I packed away all the gear. I washed the brushes in the sink. I left at 6:00 AM exactly. I took several deep gulps of Paris air as I walked down the still-dark street toward the boulangerie. My usual two pains. One eaten on the way home, the second with hot chocolate after a shower. Then—with the aid of Zopiclone—seven hours of void until t
he alarm woke me at two and a new day started.
That night, I finished painting the walls. I sanded down the woodwork. I left at six. The next night, I finished glossing all the woodwork. Again, there was no activity whatsoever on the monitor. At six that morning, I moved all the empty cans and paint gear out of the office and dumped the lot in the rubbish bins at the end of the alley. When I awoke that afternoon, I went straight over to the café to collect my wages. For the third day running, Mr. Beard with the Prayer Bruise was behind the counter.
“Still no Kamal?” I asked.
“He goes away.”
“He didn’t say anything to me about that.”
“Family problems.”
“Is there a number I could call him on?” I asked.
“Why you want to call him?”
“I liked him. We got on well. And if he’s got some personal problems . . .”
“There is no number for him.”
The tone of voice was definitive. It also didn’t encourage further questioning. So I picked up my pay envelope and said nothing, except, “I want to buy a few more things for the office. Might you be able to get a message from me to the boss?”
“You tell me what you need.”
“A small refrigerator and an electric kettle. It’s very hard to work in that room all night without coffee or hot water. I’d also like a rug. The concrete floor still gives off a bit of damp—”
“I tell him,” he said, cutting me off. Then he picked up a rag and started swabbing down the bar. Our conversation was over.
When I arrived at work that night, a fridge was awaiting me in a corner of the room. Though somewhat battered—with hints of rust on its hinges—it was still working. So too was the electric kettle positioned on top of it. It looked new. When I filled it with water, it boiled its contents in less than a minute. The only problem was, I didn’t have any coffee or tea on hand.
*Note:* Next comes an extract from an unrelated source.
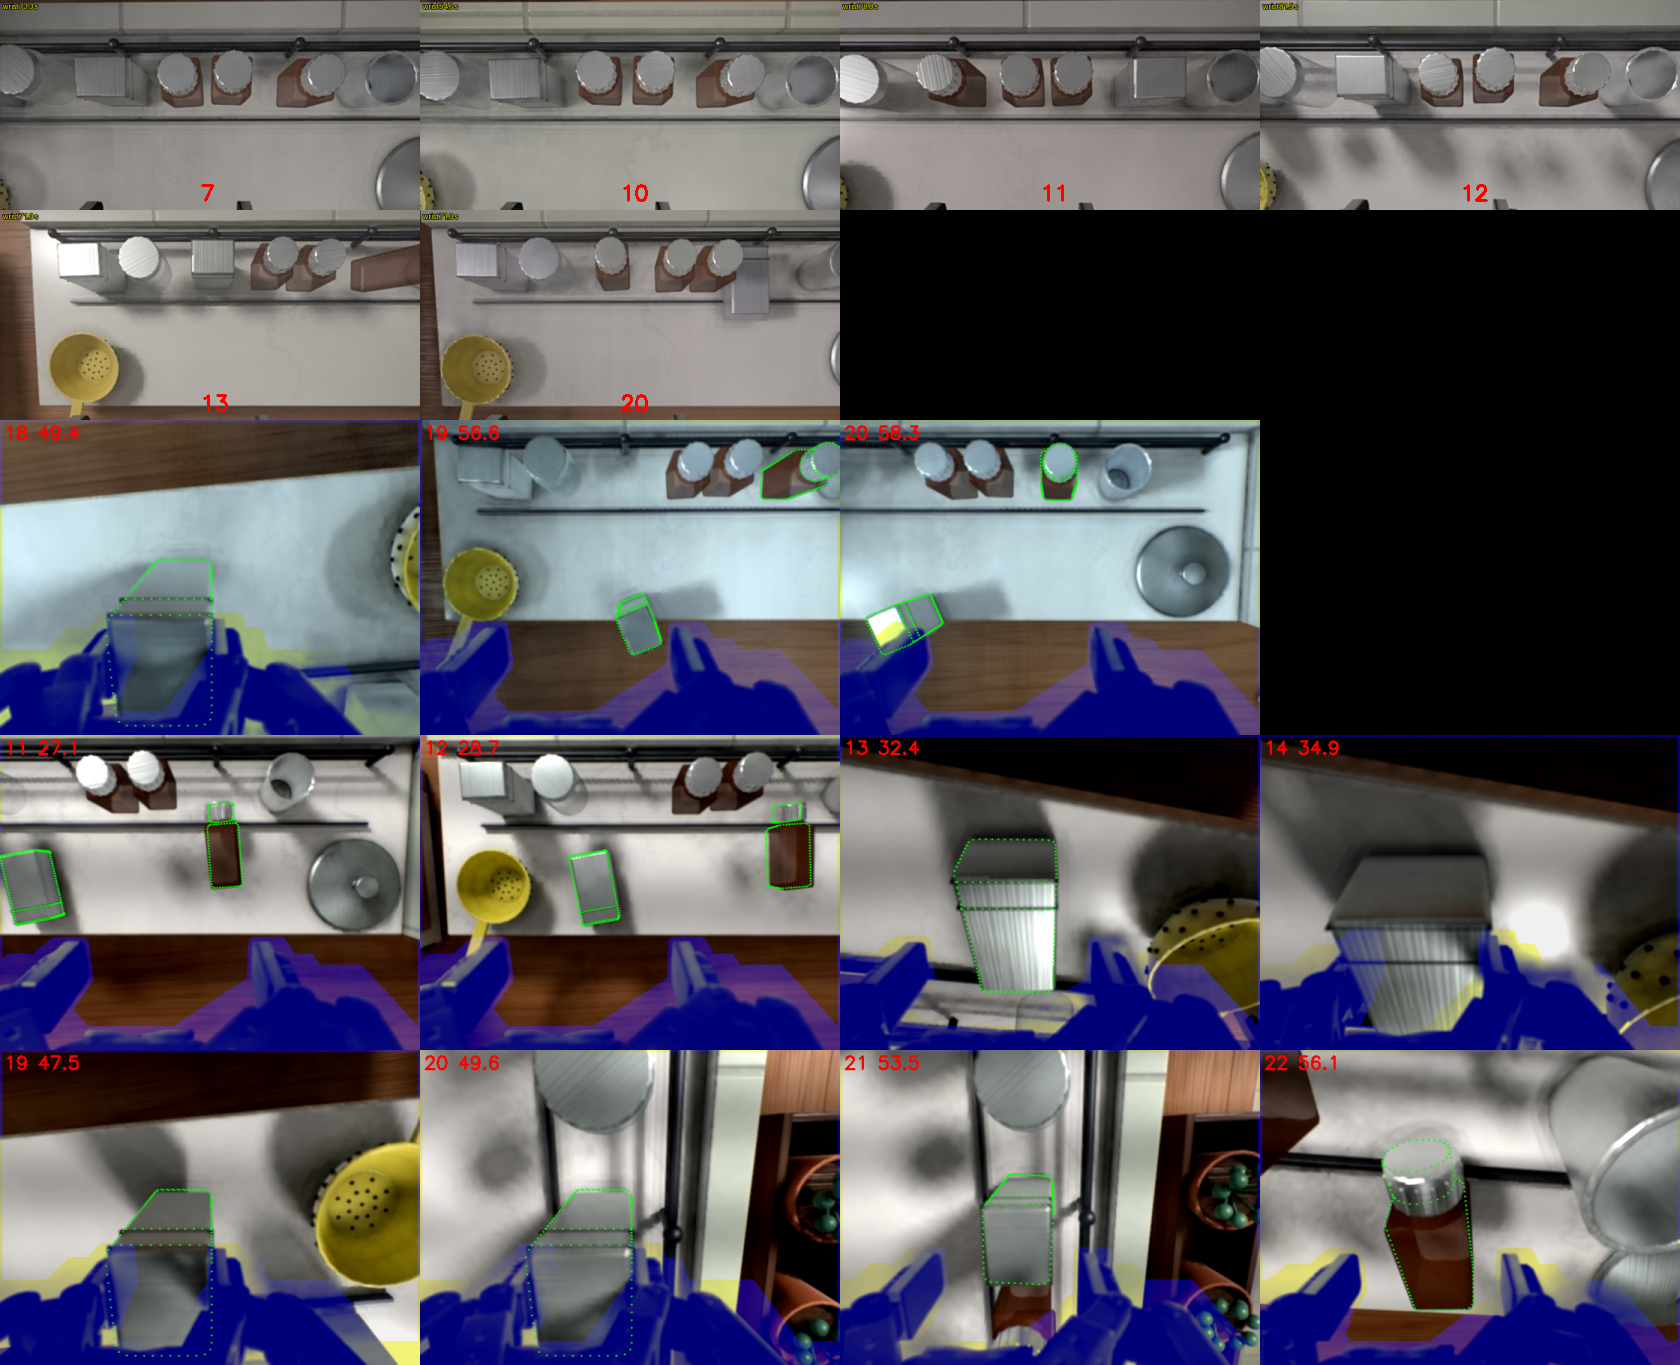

But, at least, I now knew that the man in charge was amenable to certain requests—even though there was still no rug.
But there was a change in my usual routine: a visitor in the alleyway. He arrived at 1:48 AM precisely. The phone rang on my desk, jolting me. I looked away from my Simenon novel and turned immediately to the monitor and saw a man of indeterminate age (the grainy image made it hard to discern his features) standing outside. I was instantly nervous. I picked up the phone and said, “Oui?”